思路:1234*78 = 4*78 + 30*78 + 200 * 78 + 1000 * 78
4 * 78 = 312,进位31,个位写2
3 * 78 = 234,个位在31的基础上加4,个位35,写5,进位为23 + 3 = 26
2 * 78 = 156,个位在26的基础上加6,个位32,写2,进位为15 + 3 = 18
1 * 78 = 78 ,个位在18的基础上加8,个位26,写6,进位为7 + 2 = 9
进位的9直接写
最终答案为96252,经过计算器验证正确,此处不做证明。
更加详细的高精乘高精可参考高精度乘法从入门到入土 – 洛谷专栏
高精带余数除以低精度
vector<int> div(vector<int> &A, ll &b, ll &r)
{
vector<int> C;
r = 0;
for (int i = A.size() - 1; i >= 0; i -- )
{
r = r * 10 + A[i];
C.push_back(r / b);
r %= b;
}
reverse(C.begin(), C.end());
this->removeLeadingZero(C);
return C;
}模拟竖式除法。

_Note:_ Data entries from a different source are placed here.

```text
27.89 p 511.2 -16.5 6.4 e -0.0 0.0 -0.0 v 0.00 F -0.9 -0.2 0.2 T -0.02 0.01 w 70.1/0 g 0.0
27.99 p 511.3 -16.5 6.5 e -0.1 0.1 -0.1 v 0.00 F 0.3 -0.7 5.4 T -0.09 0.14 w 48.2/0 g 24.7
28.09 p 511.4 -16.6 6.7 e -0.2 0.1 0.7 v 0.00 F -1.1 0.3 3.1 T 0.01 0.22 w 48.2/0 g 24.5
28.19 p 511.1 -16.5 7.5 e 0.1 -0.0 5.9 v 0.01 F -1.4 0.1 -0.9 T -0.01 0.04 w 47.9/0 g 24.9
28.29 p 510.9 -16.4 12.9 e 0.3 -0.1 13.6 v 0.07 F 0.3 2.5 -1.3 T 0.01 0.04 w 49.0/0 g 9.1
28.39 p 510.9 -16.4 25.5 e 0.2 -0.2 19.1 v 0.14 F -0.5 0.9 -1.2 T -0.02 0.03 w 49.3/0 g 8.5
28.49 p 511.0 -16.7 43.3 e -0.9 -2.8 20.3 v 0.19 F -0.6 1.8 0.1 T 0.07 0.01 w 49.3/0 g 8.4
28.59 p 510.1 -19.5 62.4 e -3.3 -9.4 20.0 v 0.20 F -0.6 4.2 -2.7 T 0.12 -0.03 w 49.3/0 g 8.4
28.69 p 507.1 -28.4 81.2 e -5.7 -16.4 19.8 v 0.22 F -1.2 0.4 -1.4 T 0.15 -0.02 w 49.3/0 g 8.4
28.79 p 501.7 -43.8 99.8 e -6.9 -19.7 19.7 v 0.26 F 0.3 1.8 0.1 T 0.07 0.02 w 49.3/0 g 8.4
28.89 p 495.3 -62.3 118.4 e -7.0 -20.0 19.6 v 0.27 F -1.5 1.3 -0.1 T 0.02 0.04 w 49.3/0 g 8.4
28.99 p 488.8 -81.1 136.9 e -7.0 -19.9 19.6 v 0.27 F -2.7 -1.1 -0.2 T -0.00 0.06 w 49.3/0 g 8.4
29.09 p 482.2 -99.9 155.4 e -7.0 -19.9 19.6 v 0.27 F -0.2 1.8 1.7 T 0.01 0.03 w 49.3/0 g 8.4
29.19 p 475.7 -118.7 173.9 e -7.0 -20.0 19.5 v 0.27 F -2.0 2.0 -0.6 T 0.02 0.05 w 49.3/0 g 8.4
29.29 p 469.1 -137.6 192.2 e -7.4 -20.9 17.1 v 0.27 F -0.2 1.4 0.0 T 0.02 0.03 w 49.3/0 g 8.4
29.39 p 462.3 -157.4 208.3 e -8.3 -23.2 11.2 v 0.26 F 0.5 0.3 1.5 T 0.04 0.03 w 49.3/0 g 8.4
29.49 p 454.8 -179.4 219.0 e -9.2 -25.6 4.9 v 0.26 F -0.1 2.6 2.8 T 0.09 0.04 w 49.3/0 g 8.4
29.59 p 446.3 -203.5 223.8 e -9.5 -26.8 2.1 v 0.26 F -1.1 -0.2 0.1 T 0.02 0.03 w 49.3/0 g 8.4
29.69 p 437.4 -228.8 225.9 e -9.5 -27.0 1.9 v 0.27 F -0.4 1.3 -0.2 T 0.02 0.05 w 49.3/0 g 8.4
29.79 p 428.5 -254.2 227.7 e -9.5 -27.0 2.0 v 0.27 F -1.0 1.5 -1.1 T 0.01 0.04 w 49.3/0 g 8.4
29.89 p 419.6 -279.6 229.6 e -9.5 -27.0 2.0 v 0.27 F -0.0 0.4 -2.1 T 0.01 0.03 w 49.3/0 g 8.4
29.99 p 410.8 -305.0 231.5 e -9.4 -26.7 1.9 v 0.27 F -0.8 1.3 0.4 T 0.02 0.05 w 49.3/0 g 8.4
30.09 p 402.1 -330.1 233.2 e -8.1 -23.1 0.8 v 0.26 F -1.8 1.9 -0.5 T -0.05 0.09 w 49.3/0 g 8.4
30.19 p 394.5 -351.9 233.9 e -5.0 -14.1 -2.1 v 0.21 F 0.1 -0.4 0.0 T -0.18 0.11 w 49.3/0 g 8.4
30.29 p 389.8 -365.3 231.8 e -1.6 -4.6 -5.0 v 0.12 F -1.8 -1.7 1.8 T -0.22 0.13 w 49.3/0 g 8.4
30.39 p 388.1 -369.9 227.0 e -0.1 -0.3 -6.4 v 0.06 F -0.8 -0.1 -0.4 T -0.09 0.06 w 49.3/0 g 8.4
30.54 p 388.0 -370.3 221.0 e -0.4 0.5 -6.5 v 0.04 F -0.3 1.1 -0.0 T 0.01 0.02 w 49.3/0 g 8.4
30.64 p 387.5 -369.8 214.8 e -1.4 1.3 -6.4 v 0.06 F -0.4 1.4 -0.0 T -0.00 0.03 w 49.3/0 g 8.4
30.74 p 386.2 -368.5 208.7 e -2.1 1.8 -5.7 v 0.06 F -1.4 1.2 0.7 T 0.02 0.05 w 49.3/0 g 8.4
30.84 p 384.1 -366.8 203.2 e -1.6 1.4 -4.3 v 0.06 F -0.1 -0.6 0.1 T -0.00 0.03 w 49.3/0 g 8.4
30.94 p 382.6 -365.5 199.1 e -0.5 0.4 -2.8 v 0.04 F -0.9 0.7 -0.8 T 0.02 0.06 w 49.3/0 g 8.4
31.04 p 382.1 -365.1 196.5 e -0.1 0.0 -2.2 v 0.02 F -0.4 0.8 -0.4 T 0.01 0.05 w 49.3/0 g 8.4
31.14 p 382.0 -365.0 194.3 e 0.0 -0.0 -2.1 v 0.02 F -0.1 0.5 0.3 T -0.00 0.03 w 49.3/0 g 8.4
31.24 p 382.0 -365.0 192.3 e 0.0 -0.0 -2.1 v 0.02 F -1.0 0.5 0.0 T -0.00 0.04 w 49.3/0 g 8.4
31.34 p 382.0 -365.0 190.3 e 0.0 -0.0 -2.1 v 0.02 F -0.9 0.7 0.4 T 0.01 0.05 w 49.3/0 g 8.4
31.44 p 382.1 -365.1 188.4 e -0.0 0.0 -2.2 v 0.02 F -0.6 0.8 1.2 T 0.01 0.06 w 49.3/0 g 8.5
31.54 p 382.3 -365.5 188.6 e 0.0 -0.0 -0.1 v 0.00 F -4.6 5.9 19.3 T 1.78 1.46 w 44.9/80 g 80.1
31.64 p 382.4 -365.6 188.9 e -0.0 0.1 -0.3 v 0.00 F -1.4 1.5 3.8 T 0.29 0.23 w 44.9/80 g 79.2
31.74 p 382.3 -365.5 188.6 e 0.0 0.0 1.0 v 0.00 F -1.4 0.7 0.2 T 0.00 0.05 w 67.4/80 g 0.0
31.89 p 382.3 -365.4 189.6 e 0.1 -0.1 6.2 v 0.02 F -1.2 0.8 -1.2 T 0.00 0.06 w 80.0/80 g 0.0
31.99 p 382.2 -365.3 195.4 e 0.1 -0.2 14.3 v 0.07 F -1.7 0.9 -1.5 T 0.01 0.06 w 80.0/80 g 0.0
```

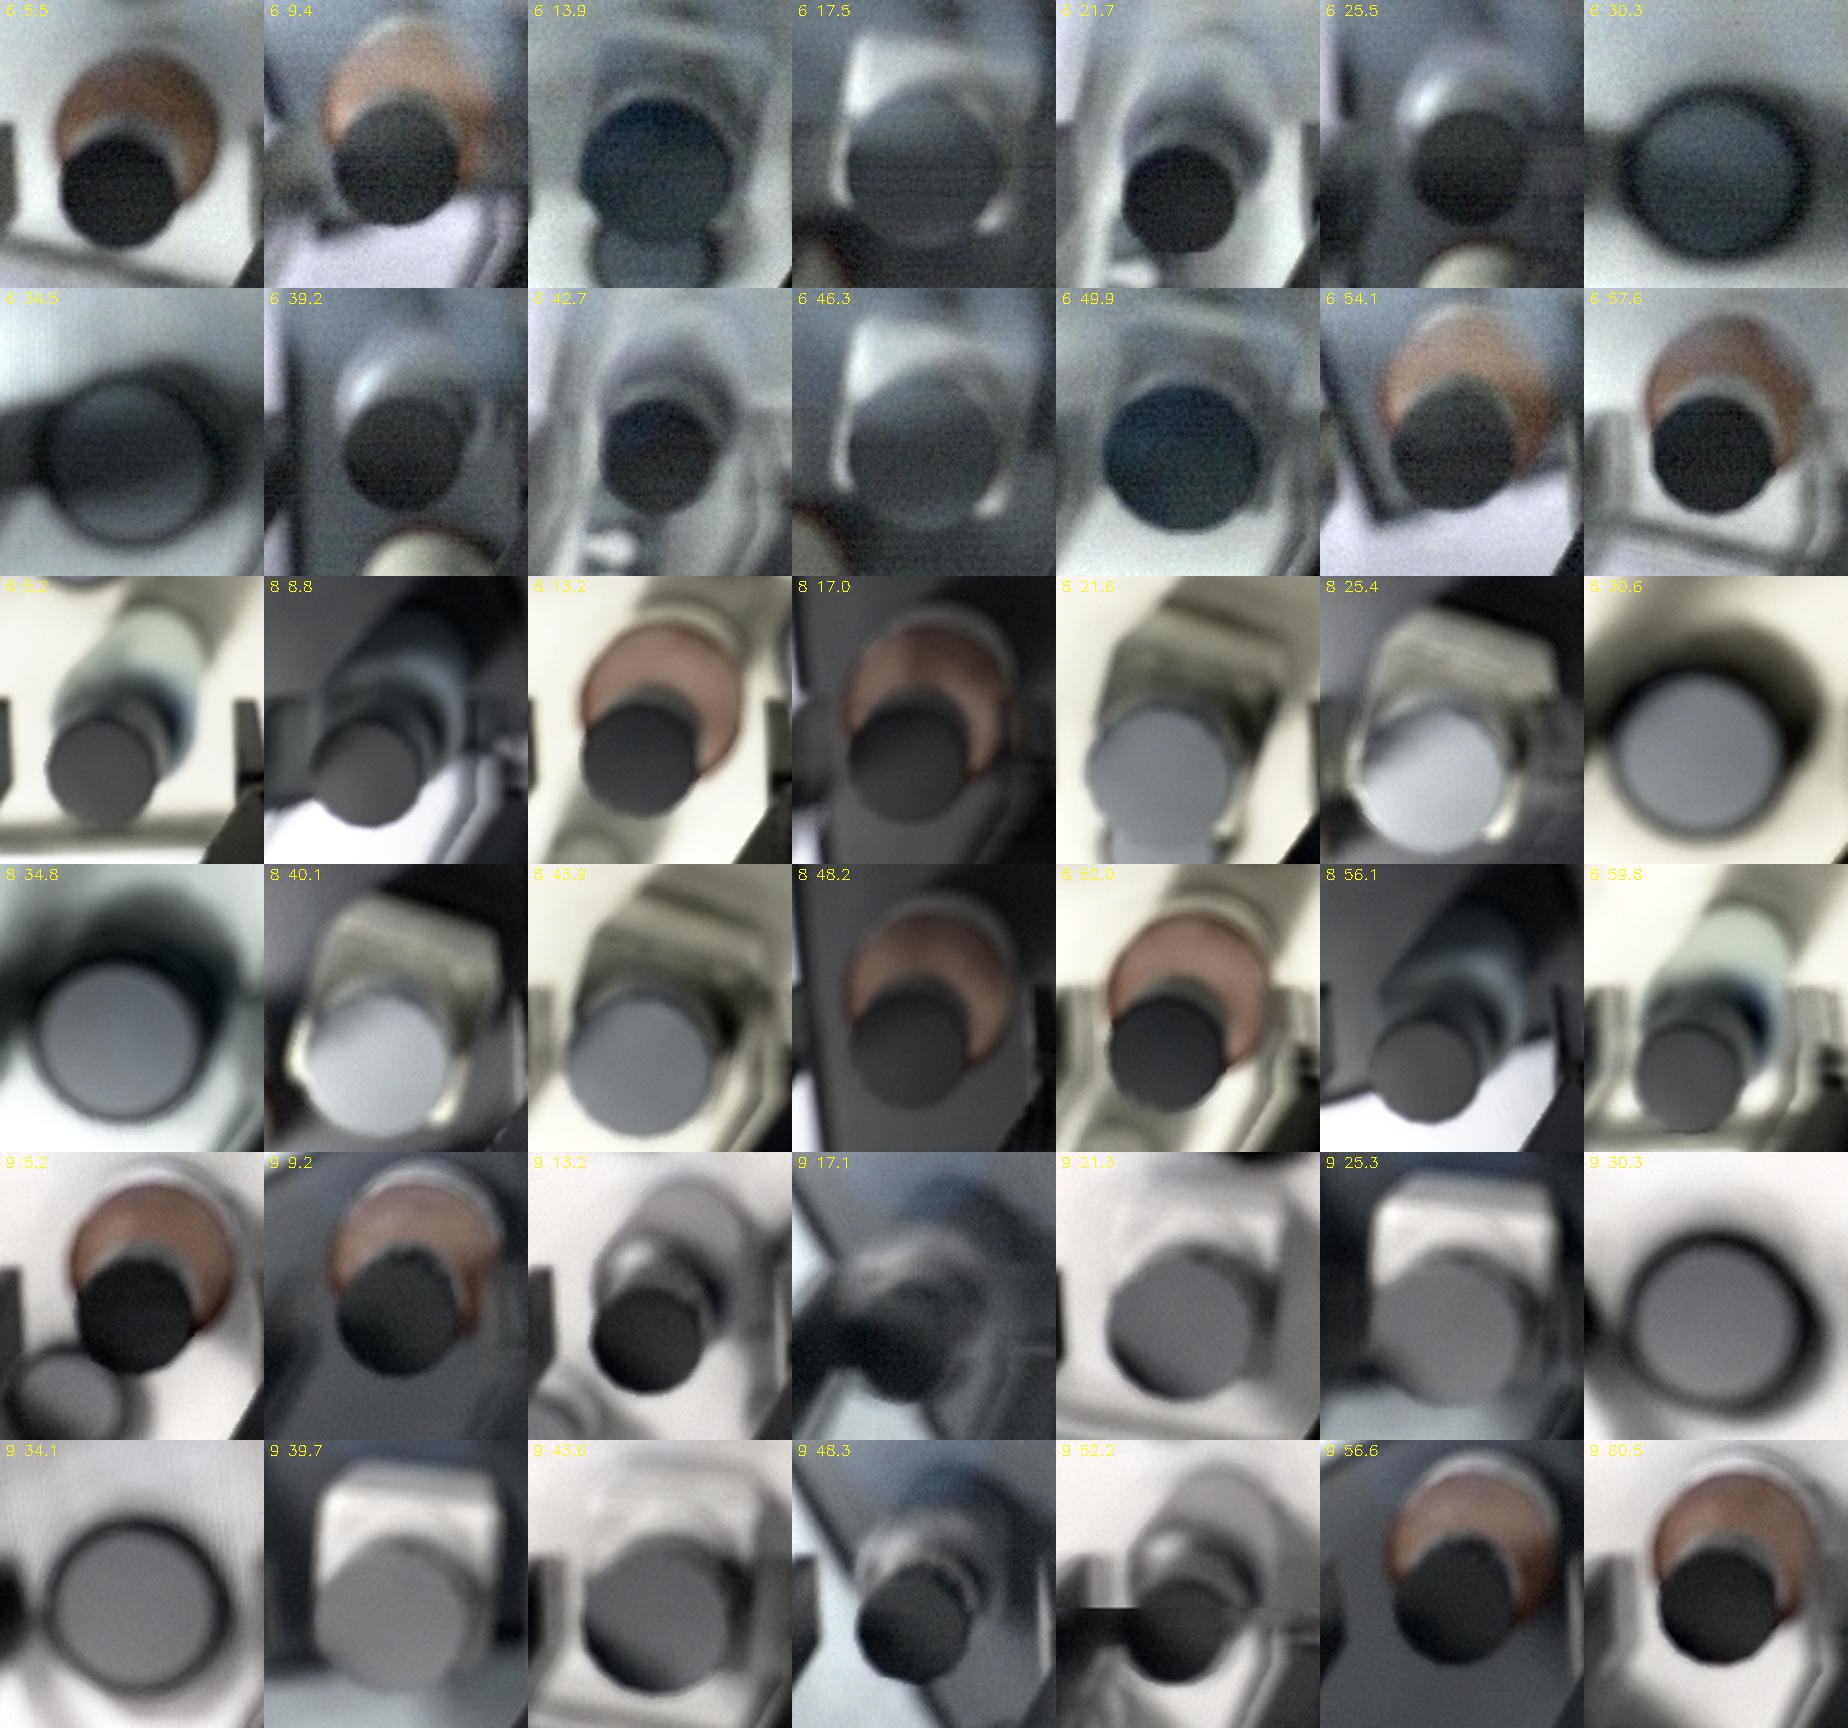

其中落下来下一位用 r = r * 10 + A[i] 计算
因为要一般化输出所以要reverse一下答案的数组
去除前导零也是必须的
完整代码(已封装)
#include <bits/stdc++.h>
using namespace std;
using ll = long long;
class unsignedBigInt
{
private:
vector<int> array;
ll r;
void removeLeadingZero(vector<int> &A)
{
while (A.size() > 1 && A.back() == 0) A.pop_back();
}
bool operator >= (const unsignedBigInt &B)
{
if (this->array.size() != B.array.size())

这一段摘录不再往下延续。